Курехин. Шкипер о Капитане - стр. 19
Эти выступления – с Бутманом, Пумпяном, Болучевским – носили по большей части характер спонтанной импровизации, которую тогда мы все так любили и исповедовали с религиозным пиететом. Тогда еще у всех нас, и в первую очередь у самого Курехина, сохранялись иллюзии относительно готовности и желания его партнеров отправиться вместе с ним на покорение вершин джазового авангарда. Сейчас, впрочем, совершенно очевидно, что делали они это исключительно в силу дружбы с Курехиным и неизбежного подпадания под обаяние и магнетизм его личности. Пумпян, будучи все-таки постарше Бутмана и имея к тому же более обширный опыт музыкального общения с Курехиным, как-то более или менее сам выстраивал свои партии. Бутманом же Сергей совершенно бесстыдно пользовался просто как ходячим инструментом. Игорь – человек музыкально, безусловно, одаренный. Даже к тому времени – во вполне еще «младенческом» восемнадцатилетнем возрасте – он обладал весьма внушительной техникой владения инструментом и приличным набором джазовых фраз. Курехин разжевывал ему досконально, до звука, до полузвука, до оттенка и интонации, его партии и нередко, в особенности на записях, им просто дирижировал. Так, по курехинским рассказам (которые безо всякого смущения совсем недавно подтвердил теперь ставший уже мэтром Бутман), было еще даже и спустя несколько лет на записи альбомов «Insect Culture» и «Subway Culture», так же было и когда Сергей привлекал Бутмана на записи «Аквариума» и «Кино».
Сделанная в студии училища им. Мусоргского в марте 1980 года, во времена активности трио Курехин – Бутман – Пумпян на сцене Клуба современной музыки, запись и стала первым опытом документирования музыки Сергея Курехина. Пятнадцатиминутный фрагмент этой пленки под названием «Long Awaited Letter» («Долгожданное письмо») открыл четверной альбом «Divine Madness», изданный «Leo Records» в 1997 году – через год после смерти Курехина.
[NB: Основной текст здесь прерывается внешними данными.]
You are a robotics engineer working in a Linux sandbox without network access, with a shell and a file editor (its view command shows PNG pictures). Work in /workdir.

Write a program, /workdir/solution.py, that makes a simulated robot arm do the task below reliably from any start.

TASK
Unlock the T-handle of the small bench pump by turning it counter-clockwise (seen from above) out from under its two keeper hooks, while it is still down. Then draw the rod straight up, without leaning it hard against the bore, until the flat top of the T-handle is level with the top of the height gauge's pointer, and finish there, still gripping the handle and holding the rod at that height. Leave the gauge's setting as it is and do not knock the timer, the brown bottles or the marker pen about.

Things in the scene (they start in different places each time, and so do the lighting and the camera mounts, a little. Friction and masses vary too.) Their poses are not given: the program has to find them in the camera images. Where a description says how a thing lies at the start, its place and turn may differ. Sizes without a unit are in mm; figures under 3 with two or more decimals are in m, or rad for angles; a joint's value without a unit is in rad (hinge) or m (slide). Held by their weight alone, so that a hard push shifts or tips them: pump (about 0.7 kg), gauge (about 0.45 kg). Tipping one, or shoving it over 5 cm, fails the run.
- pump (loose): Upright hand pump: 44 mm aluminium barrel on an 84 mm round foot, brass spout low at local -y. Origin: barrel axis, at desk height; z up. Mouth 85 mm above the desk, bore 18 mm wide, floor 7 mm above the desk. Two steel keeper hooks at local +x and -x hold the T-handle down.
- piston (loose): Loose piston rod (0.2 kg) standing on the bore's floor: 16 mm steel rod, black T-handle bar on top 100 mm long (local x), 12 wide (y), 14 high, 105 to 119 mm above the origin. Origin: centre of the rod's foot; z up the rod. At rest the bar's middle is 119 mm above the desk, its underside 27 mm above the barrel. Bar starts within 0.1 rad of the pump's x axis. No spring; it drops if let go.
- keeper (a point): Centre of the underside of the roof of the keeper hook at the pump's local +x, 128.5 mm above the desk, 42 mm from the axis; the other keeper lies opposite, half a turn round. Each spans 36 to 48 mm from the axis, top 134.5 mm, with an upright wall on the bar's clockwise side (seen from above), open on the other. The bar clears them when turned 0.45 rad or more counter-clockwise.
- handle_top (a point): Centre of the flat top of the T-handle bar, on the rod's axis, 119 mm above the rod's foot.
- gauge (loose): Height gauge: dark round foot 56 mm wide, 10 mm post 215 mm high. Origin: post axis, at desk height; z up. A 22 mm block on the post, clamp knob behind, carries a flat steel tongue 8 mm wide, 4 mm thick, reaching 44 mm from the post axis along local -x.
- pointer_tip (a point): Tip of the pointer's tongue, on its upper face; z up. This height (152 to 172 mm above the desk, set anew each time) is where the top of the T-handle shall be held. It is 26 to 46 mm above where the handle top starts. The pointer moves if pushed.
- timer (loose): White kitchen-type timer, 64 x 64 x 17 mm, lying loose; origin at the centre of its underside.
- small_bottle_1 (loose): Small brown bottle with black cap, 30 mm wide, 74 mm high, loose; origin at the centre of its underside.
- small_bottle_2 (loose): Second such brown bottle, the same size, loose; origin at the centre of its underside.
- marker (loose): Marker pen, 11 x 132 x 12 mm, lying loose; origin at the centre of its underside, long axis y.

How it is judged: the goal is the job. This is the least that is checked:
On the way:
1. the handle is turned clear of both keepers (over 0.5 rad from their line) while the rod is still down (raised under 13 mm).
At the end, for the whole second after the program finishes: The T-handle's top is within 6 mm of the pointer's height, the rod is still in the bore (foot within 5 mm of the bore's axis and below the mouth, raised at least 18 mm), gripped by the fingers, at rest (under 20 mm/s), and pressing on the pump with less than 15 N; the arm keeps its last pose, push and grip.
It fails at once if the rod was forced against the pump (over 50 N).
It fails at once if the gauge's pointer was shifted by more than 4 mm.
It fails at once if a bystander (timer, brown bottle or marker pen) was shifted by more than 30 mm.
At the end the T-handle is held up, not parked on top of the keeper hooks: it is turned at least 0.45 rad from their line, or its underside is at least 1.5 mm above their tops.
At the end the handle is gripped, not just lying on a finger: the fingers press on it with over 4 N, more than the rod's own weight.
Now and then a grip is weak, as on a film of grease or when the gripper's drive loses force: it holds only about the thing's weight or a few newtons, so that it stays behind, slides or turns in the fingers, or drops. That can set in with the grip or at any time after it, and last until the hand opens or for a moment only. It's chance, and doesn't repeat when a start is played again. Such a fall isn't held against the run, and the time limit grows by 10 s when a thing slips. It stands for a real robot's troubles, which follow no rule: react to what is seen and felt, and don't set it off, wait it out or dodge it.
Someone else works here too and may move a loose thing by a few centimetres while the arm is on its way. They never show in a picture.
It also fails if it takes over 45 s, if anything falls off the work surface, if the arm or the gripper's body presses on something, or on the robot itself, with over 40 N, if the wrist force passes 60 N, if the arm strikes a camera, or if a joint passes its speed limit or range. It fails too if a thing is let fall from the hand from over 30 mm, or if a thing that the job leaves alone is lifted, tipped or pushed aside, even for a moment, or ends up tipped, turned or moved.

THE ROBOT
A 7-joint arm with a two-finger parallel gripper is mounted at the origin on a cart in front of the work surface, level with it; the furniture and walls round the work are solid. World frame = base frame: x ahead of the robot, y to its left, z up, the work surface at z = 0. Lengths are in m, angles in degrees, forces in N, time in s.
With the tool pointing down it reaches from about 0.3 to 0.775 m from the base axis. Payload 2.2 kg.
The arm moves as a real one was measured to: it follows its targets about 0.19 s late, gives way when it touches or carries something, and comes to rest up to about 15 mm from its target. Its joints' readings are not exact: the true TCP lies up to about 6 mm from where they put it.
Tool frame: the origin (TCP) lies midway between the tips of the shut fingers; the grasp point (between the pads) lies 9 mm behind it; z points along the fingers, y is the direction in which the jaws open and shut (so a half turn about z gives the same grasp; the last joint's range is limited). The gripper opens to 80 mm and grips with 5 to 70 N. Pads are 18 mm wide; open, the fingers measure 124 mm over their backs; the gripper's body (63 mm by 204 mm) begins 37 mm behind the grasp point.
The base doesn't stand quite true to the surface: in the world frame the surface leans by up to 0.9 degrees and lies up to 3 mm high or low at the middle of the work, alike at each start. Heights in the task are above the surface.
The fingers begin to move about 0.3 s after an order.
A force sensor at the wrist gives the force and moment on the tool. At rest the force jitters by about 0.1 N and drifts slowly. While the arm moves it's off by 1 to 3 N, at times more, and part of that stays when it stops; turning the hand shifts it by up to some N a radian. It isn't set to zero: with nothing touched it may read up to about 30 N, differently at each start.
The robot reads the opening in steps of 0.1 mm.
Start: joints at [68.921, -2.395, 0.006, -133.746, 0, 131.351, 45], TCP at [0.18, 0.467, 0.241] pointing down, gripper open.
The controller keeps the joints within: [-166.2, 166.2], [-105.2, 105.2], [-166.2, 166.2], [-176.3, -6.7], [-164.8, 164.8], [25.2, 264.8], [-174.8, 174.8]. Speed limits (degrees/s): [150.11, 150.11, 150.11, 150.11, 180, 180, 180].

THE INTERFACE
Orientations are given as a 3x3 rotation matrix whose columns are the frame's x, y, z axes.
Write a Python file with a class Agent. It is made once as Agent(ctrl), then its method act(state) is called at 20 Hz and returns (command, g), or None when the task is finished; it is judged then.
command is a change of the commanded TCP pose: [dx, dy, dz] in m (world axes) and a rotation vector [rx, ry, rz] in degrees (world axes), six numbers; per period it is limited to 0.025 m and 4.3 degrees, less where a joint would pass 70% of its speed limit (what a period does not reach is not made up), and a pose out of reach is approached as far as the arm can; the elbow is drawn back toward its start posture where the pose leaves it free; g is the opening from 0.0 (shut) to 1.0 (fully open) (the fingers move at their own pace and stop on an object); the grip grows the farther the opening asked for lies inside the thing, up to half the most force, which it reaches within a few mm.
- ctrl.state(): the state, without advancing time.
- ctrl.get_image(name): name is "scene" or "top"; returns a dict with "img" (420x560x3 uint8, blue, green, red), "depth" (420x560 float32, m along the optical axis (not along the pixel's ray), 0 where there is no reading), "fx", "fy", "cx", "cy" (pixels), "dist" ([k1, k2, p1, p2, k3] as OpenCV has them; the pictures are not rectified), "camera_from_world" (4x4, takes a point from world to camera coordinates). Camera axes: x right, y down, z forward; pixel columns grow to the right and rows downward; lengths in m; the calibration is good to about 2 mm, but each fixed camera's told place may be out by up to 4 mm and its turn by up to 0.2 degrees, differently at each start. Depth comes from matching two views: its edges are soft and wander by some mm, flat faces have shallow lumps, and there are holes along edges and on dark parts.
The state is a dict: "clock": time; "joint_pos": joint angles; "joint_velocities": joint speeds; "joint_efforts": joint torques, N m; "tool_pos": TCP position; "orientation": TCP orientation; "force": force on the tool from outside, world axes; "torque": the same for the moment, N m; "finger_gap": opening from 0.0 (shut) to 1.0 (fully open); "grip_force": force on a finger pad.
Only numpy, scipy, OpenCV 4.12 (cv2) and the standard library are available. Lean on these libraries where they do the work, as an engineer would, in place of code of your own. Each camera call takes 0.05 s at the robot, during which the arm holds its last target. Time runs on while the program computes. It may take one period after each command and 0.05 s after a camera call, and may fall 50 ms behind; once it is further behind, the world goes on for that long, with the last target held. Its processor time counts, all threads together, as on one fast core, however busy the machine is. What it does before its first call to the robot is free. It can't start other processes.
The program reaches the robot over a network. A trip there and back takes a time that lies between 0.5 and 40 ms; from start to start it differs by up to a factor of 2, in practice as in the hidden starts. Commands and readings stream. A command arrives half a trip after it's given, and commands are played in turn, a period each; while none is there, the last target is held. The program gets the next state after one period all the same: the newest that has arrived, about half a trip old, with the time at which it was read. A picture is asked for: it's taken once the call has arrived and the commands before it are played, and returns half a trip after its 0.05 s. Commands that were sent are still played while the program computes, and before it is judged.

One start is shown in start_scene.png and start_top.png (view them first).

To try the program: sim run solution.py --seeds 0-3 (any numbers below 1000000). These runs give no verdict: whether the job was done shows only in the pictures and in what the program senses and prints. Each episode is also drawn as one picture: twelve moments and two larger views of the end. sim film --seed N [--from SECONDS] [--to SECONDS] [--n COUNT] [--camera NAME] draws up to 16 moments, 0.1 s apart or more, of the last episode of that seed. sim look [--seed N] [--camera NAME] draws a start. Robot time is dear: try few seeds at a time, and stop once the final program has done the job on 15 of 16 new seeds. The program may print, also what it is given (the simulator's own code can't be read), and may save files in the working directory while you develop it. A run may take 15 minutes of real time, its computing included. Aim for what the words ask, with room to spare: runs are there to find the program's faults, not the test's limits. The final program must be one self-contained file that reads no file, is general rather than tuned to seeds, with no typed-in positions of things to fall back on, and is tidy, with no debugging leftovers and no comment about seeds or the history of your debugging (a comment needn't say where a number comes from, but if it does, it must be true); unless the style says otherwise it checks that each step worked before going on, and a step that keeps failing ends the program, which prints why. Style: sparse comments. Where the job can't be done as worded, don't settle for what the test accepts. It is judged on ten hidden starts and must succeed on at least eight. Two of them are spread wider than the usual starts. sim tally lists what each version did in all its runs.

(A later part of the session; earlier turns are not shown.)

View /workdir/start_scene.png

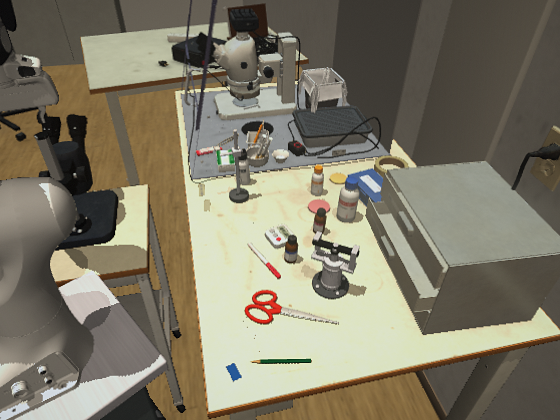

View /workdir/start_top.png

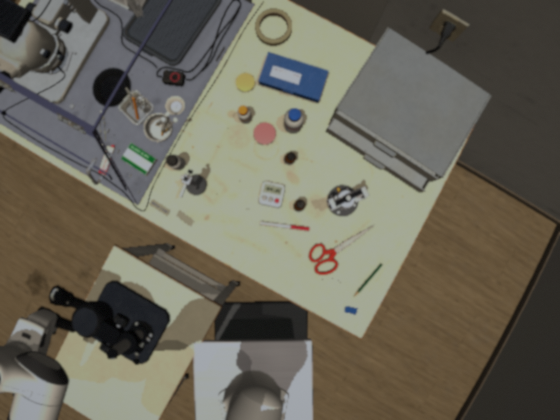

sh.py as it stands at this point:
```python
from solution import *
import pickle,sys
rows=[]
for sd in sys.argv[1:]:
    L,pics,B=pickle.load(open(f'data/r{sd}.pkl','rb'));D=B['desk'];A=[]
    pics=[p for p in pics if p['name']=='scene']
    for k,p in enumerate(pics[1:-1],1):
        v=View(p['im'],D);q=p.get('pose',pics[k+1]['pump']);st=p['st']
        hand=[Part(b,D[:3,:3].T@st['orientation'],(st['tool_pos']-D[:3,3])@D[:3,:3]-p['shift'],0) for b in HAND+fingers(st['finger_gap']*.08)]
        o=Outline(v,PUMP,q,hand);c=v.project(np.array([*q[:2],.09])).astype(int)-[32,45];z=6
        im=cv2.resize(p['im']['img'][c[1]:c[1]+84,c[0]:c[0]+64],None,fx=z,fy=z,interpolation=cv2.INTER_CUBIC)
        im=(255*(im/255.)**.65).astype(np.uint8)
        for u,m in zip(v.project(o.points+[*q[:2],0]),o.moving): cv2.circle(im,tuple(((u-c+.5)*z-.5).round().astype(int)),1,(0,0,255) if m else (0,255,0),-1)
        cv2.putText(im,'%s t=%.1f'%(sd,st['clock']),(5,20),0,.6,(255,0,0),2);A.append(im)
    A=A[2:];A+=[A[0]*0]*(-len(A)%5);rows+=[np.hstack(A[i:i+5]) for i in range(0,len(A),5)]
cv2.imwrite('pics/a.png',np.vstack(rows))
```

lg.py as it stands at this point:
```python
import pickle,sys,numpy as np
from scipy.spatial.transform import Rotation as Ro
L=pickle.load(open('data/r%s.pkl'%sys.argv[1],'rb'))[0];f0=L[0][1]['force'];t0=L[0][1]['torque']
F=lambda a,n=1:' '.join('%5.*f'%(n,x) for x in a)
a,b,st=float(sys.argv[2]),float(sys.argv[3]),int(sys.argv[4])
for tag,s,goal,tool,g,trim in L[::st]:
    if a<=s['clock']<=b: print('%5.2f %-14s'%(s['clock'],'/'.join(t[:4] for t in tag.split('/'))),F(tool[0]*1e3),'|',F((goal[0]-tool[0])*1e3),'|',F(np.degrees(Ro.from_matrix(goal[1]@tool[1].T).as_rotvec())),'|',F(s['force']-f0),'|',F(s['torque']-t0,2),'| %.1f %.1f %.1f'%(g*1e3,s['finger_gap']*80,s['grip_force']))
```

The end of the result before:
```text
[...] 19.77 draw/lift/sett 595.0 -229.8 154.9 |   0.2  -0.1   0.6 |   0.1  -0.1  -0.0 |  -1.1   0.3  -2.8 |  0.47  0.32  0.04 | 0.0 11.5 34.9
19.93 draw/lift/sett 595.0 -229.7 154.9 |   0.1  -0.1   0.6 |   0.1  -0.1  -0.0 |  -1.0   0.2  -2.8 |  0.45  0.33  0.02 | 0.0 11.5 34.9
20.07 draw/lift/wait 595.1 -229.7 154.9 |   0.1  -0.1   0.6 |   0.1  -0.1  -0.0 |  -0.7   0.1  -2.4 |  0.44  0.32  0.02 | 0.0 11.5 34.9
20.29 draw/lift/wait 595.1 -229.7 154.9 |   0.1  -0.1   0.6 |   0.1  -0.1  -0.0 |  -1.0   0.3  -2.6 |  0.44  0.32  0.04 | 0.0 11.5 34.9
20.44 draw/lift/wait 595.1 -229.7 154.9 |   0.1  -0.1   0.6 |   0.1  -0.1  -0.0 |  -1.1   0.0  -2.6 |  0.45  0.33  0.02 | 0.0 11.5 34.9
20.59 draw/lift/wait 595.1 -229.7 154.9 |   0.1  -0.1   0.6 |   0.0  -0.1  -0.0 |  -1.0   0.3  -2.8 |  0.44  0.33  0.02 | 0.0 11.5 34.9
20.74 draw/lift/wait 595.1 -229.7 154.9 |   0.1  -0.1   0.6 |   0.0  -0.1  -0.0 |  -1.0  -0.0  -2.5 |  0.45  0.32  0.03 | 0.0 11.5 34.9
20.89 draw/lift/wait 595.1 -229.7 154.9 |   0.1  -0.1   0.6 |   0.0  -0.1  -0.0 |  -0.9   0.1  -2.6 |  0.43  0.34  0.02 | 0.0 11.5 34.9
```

А трио Курехин – Бутман – Пумпян на пластинке названо «Sergey Kuryokhin Creative Ensemble».
Эмансипация сайдмена
Сотрудничество с Вапировым, тем не менее, не прекращалось. Квартет, который я впервые увидел на сцене ДК им. Горького в октябре 1978 года, был распущен. На смену плотной, упругой, энергичной фри-джазовой фактуре (с изрядной примесью рок-энергетики) пришло камерное, нарочито лишенное и баса и барабанов трио с тем же Курехиным и молодым музыкантом, которого все называли Фагот. Была или не была в этом прозвище полускрытая отсылка к инфернальному персонажу знаменитого и тогда еще модного булгаковского романа, я, честно говоря, не знаю, но происхождение прозвища было более чем очевидно – играл Саша Александров именно на фаготе. Фагот – зверь экзотический даже в своей родной семье классических инструментов, а уж в джазово-роковой среде птица и вовсе до тех пор невиданная не только на отечественной, но и на куда более развитой западной сцене. Да и сейчас, спустя три десятилетия интенсивной инструментальной эмансипации, число фаготистов даже в самых экспериментальных джазовых и роковых проектах можно перечесть по пальцам одной руки. Саша Фагот, тем не менее, до появления в трио Вапирова умудрился поиграть в «Аквариуме», где, судя по всему, и получил свое прозвище и откуда его выудил и привел к Вапирову Курехин. А в «Аквариум» студент консерватории в круглых ленноновских очечках попал и вовсе из блюз-роковой команды «Ну, погоди!» во главе с будущим тоже «аквариумистом», Сашей Ляпиным.